Грянул залп, за ним другой, третий. Я увидел яркий полет раскаленного свинца. Их было пятнадцать, может двадцать вспышек, и Фере рухнул рядом со мной. Я стоял во весь рост, пытаясь через ночь разглядеть окопы, за которыми была моя родина. Но у моих ног на земле бился Фере, и я опустился на колени, обнял его, прижал к своей груди. Это продолжалось одно мгновение.

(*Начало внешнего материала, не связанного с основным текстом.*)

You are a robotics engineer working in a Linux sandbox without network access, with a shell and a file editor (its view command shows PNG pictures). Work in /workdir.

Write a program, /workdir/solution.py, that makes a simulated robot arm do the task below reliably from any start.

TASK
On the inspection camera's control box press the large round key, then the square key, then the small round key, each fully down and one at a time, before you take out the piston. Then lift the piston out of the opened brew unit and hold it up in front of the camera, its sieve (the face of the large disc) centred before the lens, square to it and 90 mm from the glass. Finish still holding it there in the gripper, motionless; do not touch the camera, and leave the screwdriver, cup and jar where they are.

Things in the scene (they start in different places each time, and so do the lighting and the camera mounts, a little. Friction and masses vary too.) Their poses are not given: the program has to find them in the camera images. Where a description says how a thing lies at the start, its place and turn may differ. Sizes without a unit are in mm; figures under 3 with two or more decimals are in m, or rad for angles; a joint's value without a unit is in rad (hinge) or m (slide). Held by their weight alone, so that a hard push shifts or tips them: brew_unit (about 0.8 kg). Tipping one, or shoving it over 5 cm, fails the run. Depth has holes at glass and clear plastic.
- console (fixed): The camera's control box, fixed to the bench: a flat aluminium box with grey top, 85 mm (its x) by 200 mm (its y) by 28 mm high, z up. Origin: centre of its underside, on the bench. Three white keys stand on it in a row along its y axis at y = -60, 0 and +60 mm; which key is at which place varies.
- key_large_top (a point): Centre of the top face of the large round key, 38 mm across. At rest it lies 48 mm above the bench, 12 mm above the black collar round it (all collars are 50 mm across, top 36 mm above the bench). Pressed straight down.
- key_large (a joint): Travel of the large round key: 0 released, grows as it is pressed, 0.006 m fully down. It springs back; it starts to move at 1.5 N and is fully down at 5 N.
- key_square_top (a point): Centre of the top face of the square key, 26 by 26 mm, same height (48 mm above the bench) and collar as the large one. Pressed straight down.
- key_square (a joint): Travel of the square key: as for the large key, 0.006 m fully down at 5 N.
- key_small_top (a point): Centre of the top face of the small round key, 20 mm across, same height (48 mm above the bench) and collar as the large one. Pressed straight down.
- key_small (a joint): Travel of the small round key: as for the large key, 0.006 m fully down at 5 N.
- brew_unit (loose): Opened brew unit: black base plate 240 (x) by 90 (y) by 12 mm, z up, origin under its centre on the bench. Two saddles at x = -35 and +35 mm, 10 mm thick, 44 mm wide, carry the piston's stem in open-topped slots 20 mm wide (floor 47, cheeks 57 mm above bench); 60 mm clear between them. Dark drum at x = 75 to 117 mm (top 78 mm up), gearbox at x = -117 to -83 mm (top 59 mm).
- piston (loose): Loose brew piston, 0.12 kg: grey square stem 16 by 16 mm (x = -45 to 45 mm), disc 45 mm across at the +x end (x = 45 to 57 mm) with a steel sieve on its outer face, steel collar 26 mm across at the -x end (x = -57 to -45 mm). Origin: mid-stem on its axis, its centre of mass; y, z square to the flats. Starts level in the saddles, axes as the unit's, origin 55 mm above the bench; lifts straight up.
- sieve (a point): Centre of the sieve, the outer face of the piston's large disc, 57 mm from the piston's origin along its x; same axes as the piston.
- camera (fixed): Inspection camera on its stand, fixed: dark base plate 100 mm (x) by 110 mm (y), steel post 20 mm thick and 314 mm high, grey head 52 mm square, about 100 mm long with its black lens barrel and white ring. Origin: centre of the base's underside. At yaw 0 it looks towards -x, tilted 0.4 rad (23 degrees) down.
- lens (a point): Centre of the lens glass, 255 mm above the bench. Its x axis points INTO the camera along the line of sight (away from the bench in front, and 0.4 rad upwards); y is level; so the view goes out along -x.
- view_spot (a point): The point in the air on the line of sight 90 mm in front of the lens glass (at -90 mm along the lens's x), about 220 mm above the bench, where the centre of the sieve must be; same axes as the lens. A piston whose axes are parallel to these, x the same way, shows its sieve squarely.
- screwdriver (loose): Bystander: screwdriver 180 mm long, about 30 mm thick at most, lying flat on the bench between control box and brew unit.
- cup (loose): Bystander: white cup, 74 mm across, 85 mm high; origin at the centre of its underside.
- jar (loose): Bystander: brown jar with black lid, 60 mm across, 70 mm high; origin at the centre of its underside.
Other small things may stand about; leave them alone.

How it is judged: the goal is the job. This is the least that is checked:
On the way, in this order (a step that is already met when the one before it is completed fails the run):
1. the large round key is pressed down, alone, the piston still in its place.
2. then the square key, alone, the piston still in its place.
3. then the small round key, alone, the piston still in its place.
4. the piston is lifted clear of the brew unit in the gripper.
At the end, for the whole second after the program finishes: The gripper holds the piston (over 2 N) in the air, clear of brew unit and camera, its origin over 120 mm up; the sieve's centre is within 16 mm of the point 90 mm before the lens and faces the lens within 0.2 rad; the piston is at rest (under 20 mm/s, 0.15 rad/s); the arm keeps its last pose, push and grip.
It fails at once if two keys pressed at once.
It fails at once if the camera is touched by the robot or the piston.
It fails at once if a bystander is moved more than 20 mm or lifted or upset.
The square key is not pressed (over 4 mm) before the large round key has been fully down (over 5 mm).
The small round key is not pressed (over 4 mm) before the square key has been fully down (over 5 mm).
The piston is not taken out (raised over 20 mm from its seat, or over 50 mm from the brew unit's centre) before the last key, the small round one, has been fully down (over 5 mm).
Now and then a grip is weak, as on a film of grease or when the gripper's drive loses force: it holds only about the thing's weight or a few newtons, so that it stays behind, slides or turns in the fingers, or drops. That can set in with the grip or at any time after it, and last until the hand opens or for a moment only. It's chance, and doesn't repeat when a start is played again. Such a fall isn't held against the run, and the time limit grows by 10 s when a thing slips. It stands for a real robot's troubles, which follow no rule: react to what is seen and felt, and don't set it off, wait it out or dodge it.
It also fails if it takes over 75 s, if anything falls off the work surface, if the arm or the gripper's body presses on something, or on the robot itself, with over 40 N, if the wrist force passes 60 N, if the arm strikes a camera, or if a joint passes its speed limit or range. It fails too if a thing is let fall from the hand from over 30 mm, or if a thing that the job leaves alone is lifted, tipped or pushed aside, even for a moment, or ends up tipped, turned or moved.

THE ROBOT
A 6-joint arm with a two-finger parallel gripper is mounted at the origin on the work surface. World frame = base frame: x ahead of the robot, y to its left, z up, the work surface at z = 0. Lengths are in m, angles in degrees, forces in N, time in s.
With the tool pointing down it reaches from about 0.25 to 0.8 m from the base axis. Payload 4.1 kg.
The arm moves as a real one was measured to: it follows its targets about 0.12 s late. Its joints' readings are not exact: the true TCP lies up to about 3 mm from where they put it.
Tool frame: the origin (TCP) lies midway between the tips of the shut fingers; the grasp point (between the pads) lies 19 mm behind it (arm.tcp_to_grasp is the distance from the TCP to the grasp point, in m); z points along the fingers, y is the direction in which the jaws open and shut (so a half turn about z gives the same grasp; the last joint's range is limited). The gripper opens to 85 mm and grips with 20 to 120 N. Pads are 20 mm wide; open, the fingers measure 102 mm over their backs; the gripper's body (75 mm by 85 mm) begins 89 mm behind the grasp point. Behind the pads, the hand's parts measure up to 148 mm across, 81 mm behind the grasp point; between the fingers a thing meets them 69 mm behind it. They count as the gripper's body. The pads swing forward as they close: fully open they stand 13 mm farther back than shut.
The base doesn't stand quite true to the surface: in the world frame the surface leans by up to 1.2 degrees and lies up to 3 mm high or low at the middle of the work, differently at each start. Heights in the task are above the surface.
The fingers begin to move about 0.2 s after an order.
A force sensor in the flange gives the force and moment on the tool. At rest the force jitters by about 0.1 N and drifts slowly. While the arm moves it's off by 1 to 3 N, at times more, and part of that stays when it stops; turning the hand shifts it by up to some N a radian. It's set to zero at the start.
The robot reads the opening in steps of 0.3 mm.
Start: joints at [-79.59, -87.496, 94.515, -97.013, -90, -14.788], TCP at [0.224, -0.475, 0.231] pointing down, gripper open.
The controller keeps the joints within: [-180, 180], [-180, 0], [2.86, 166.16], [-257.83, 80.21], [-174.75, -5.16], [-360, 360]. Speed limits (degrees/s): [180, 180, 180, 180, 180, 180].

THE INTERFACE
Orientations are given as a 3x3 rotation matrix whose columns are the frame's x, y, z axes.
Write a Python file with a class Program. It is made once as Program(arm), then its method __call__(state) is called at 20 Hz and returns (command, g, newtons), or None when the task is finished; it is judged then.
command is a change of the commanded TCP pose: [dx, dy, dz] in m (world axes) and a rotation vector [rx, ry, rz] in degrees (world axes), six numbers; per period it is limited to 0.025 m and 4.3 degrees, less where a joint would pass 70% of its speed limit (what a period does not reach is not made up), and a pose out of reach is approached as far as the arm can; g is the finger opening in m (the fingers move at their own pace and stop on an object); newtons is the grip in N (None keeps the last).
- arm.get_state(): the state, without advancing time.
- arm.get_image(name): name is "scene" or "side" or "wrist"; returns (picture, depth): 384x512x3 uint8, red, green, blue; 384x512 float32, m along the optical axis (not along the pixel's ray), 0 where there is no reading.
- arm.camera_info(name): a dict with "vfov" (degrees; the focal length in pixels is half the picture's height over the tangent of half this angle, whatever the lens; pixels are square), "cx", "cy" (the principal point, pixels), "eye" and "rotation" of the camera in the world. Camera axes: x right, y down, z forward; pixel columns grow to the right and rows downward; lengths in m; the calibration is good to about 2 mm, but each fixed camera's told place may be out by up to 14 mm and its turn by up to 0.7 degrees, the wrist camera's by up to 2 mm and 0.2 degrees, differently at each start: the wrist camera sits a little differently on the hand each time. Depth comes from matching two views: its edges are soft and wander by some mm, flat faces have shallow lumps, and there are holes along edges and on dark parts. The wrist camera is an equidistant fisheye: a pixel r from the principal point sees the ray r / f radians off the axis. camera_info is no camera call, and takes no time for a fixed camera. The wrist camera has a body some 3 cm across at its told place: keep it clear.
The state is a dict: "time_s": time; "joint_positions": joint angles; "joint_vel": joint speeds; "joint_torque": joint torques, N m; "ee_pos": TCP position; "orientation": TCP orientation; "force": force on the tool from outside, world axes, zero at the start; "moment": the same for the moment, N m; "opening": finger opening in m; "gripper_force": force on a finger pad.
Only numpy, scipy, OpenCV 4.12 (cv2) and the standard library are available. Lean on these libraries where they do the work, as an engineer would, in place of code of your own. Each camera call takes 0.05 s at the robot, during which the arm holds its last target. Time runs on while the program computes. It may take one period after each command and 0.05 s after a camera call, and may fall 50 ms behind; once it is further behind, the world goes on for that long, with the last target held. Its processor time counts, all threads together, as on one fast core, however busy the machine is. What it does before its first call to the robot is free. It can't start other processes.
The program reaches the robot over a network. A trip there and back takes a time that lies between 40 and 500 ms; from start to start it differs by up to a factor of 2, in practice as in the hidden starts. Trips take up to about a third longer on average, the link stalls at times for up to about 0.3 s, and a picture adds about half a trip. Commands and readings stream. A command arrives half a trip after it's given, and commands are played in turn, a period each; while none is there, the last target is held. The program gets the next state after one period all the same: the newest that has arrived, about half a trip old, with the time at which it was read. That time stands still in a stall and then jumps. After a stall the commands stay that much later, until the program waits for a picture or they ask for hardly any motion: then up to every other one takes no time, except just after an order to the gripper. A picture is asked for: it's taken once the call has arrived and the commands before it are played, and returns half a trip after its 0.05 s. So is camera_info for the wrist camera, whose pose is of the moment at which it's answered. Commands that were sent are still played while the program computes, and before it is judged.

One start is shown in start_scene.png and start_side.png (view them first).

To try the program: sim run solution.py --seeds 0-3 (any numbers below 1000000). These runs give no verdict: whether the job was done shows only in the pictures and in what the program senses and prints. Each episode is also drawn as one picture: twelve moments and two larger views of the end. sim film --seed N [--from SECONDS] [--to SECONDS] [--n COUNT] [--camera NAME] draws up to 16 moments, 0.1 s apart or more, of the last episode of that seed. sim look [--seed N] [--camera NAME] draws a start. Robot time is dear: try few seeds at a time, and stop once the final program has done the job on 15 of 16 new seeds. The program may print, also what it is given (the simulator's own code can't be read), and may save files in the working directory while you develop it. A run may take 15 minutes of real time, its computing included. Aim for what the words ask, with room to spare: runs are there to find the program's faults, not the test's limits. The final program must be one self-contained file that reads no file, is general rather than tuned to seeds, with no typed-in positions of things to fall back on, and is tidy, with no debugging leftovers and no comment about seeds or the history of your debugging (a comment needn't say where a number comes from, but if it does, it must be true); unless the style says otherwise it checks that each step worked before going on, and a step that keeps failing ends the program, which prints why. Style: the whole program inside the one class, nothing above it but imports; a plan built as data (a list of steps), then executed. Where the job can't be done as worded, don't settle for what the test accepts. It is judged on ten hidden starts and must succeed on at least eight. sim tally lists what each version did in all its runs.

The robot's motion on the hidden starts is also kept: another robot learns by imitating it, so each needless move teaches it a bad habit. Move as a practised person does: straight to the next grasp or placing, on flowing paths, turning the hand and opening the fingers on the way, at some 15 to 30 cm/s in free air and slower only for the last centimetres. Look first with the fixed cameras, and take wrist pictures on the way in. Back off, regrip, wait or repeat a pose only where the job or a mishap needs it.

«Аве Мария», — прошептал мой Фере.
Я бежал в обратную сторону от своего дома, проклиная нашу наивную веру в то, что можно мирной тропой дойти до своего порога. На этом пороге лежит убитый Фере. Назад! Я бежал и почему-то жаловался Марии, женщине с широко открытыми, грустными глазами.
Потом я отсыпался в русских окопах и, возвращаясь в Москву, все вспоминал, как, приходя к ограде нашего лагеря, Маруся протягивала Фере в серой тряпице картофелины и, пока он жадно ел, приговаривала:
«Ешь, горемычный, ешь, дитё».
Она, молодая женщина, называла его дитём. Теперь это венгерское дитё убито из немецких окопов, и я осиротел еще больше.
Я добрался до Москвы и поздним вечером разыскал нашего венгра Бела Куна. Он должен был дать мне хороший совет — ведь именно в этом я нуждался вдалеке от родины.
Мы ходили по плохо освещенным узким улицам. Бела слушал меня. Я рассказал ему все: про картошку Марии и смерть Фере.
Мы прощались с Бела под тускло горевшим старым фонарем, такие фонари освещали и мое детство. На меня внимательно глядели большие глаза, заполненные тревогой и этой ночью, — глубокие темные глаза Бела Куна.